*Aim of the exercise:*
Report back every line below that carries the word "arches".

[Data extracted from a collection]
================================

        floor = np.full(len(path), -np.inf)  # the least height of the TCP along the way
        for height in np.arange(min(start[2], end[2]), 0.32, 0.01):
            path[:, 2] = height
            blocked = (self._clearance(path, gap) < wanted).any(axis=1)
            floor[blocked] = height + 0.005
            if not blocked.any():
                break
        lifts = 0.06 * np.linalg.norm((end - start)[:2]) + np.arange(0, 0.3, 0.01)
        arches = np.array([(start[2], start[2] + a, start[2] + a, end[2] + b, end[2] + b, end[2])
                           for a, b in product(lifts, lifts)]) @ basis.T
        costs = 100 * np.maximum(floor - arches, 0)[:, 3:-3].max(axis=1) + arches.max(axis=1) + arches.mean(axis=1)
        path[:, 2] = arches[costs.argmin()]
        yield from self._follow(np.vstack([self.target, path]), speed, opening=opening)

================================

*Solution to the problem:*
        arches = np.array([(start[2], start[2] + a, start[2] + a, end[2] + b, end[2] + b, end[2])
        costs = 100 * np.maximum(floor - arches, 0)[:, 3:-3].max(axis=1) + arches.max(axis=1) + arches.mean(axis=1)
        path[:, 2] = arches[costs.argmin()]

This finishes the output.